For example, on January 28, 2011, David Hamedany, 55, of Glendale, CA, the former director of construction for HuntingtonMemorial Hospital in Pasadena, CA was indicted on 12 counts of mail fraud, each count of which carried a maximum statutory penalty of 20 years in federal prison. In May 2011, Hamedany pleaded guilty to two counts of mail fraud.
Okay, let's just stop here for a moment.
I don't know about you but when I hear about a crime involving a hospital it tends to get me worked up. I mean, c'mon, when we're talking about hospitals, we're talking about sick patients, families in distress, the most vulnerable moments in many of our lives. And this venue is deemed an opportunity by some con artist to make a quick buck?
Getting back to Mr. Hamedany, what misdeeds did this hospital officer do? According the federal prosecutors, he orchestrated a kickback scheme in which Huntington Memorial Hospital paid companies for work that was never done. And you wondered why they were charging you $45 for a bandage and $15 for a bowl of lousy green Jell0?
The 90% Solution
It seems that from 2006 through 2010, Hamedany was the director of construction for Huntington Memorial Hospital. That should have been enough of a career achievement and accolade for most - apparently, not so for Hamedany. Starting in 2008, he orchestrated a billing and kickback scheme whereby the hospital paid over $3.8 million to three Northern California companies that performed no work at all for the hospital. What these companies did was kick back 90% of the paid fees to entities controlled by Hamedany or his relative, which netted him about $3 million.
I'd like to maintain some composure here but, for godsakes, 90%? Greed is one thing. Ripping off a facility that provides services to the sick is another thing. But, wow, what kind of pig would demand a 90% kick back?
It seems that Hamedany earned his 90% vig by offering inflated contracts to the companies performing services for the hospital. Of course, it takes two to tango and the conspiratorial service providers were apparently all too happy to agree to over bill for their services as a way to cover the cost of Hamedany's kick back. It was a sweet deal for Hamedany and his coterie of providers - but not so sweet for the hospital which incurred some $4.8 million in overcharges when all was said and done.
On January 17, 2012, Hamedany was sentenced in federal court in the Central District of California to three years in federal prison and ordered to pay $4.8 million in restitution.In addition to his prison sentence and multi-million dollar restitution, Hamedany transferred ownership of his personal residence to Huntington Hospital as partial restitution, and has also agreed to relinquish claims to vehicles and approximately $500,000 seized last year from a bank account last year.
Bill Singer's Comment
The once quaint notion that hospitals are beneficent charitable organizations doling out sympathy and medical care is a fallacy. Today, medical care is business - big business. Look at publicly traded companies such as HCA, Humana, Lifepoint, Community Health Systems, Tenet, or others, and you will see little that looks like a non-profit charity.

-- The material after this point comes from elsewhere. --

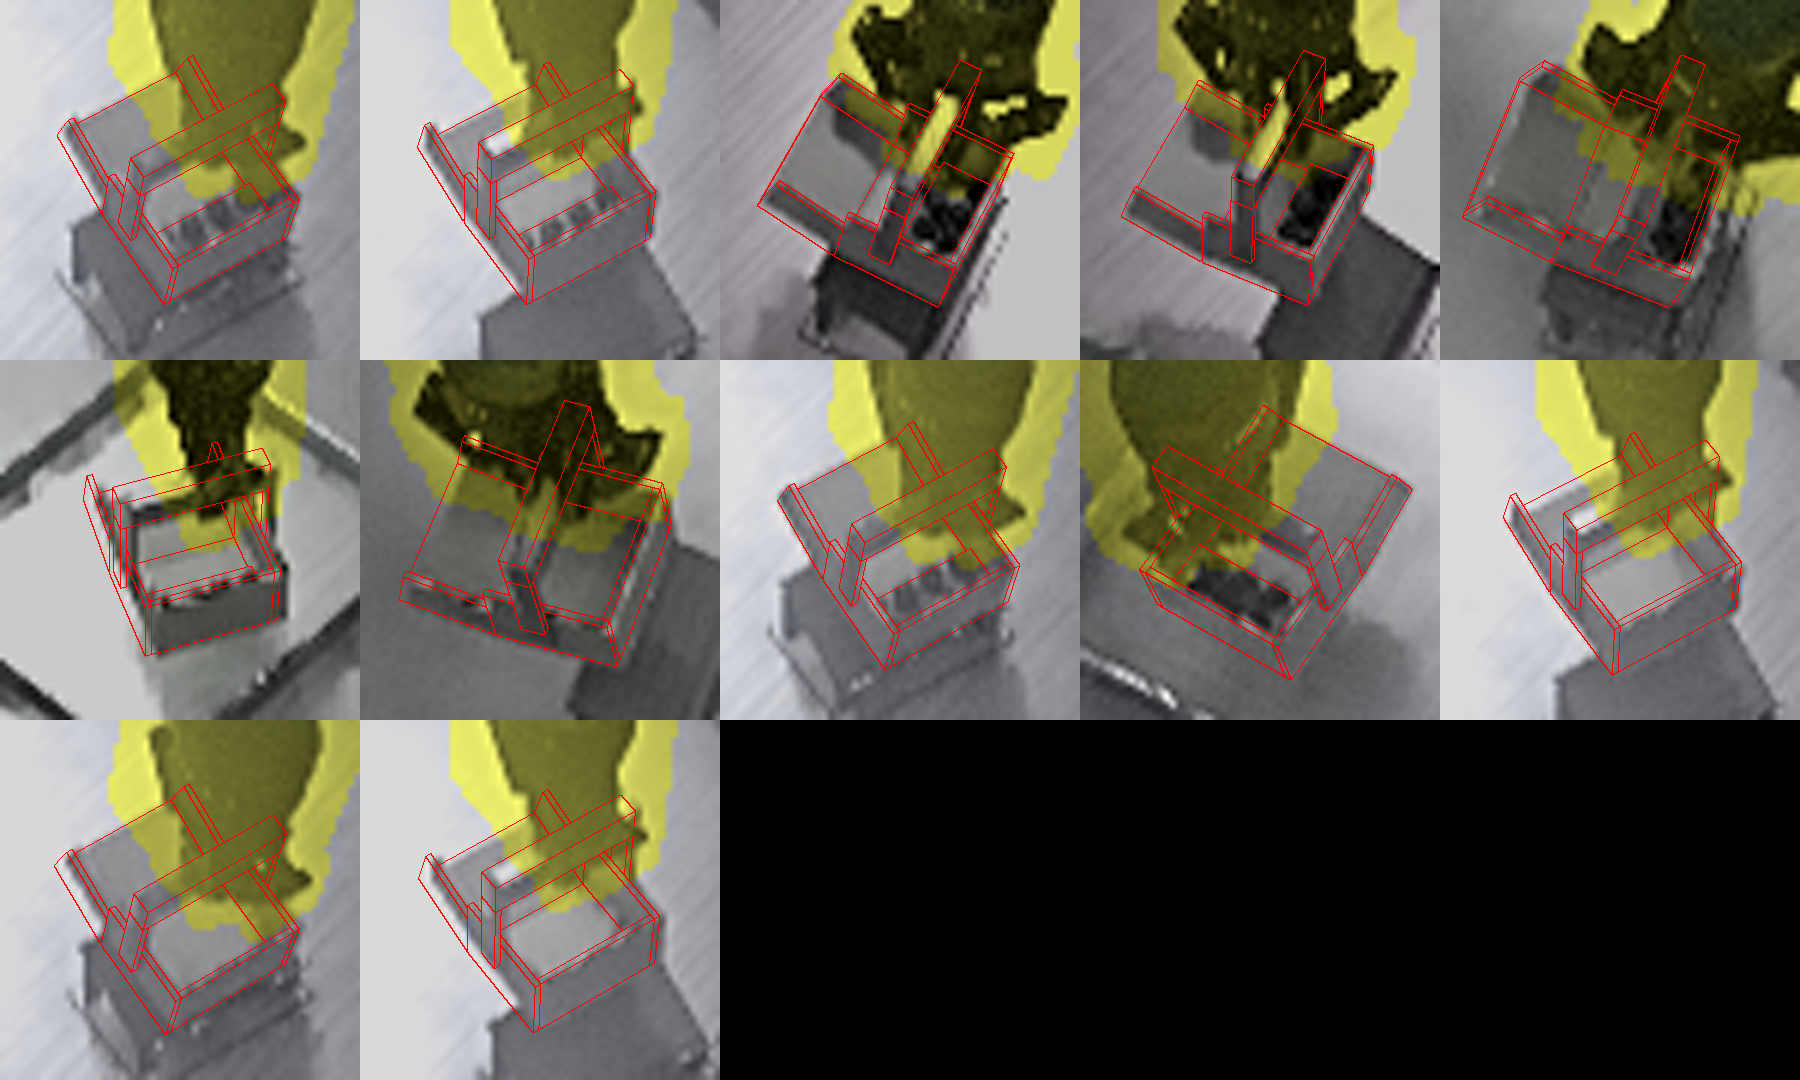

When hospitals are faced with increased costs, the response is often lay-offs of health care staff or increased charges to patients. Fraudulently paying $10 for something easily available for $1 causes negative reverberations throughout the medical industry. It inhibits robust competition among vendors seeking to do business with the hospital if they know whose palm to grease with a wad of cash. The damage caused by cases such as Hamedany is that at the bottom of this pile of graft and corruption, those most vulnerable, the chronically ill and their families, suffer through reduced services and higher charges.